So why was I somewhat disappointed? For a book written in collaboration with a museum, I would have expected something a little more scholarly. In particular, Elegant Wilderness is lacking with respect to maps and diagrams. At the very least there should have been an overall map of the Adirondacks indicating the location of each camp. Also sorely needed were sketch plans of the layout of each camp. A half a dozen photos for each camp, with no clear indication of orientation, made it impossible to visualize the overall arrangement of the buildings.
One example of this: the day before I purchased this book, I took the guided tour of the Sagamore camp near Raquette Lake.
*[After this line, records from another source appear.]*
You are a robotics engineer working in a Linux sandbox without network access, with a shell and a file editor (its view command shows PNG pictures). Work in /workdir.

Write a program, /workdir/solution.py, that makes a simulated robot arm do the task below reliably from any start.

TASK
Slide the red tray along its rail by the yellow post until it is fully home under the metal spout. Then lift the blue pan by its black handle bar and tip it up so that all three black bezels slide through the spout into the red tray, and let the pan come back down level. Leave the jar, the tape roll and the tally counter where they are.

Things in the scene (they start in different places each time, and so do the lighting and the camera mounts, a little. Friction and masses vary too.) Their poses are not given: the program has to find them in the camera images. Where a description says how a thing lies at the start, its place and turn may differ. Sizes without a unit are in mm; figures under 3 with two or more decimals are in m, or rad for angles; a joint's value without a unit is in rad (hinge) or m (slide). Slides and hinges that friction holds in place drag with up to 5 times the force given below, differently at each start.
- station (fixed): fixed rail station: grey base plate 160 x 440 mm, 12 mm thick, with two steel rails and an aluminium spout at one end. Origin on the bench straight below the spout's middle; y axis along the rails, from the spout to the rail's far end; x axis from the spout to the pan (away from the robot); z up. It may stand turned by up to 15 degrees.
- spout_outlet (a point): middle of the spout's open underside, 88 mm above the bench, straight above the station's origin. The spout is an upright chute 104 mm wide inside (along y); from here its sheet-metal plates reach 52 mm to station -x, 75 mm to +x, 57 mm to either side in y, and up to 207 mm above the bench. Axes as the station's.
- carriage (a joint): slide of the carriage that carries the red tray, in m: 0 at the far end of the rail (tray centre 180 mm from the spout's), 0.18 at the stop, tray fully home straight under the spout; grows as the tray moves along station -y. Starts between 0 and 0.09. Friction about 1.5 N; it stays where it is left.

I was struck by the layout of the buildings, the contrast between the "upper" and "lower" camps, the isolation of the staff buildings, the magnificent setting of the main camp and dining hall overlooking the lake, etc. But when I looked at the Sagamore chapter in Elegant Wilderness, none of this was apparent. I could glean little about how the buildings related to one another and how the camp overall was oriented. Something that a simple sketch plan could have alleviated.
Let me be clear: I don't regret purchasing Elegant Wilderness. I have a long standing interested in the Adirondacks and the Great Camps and I usually reflexively buy anything related to that topic. In that sense this books fits in well with my interests and I enjoyed perusing it. I just wish it had better realized its potential.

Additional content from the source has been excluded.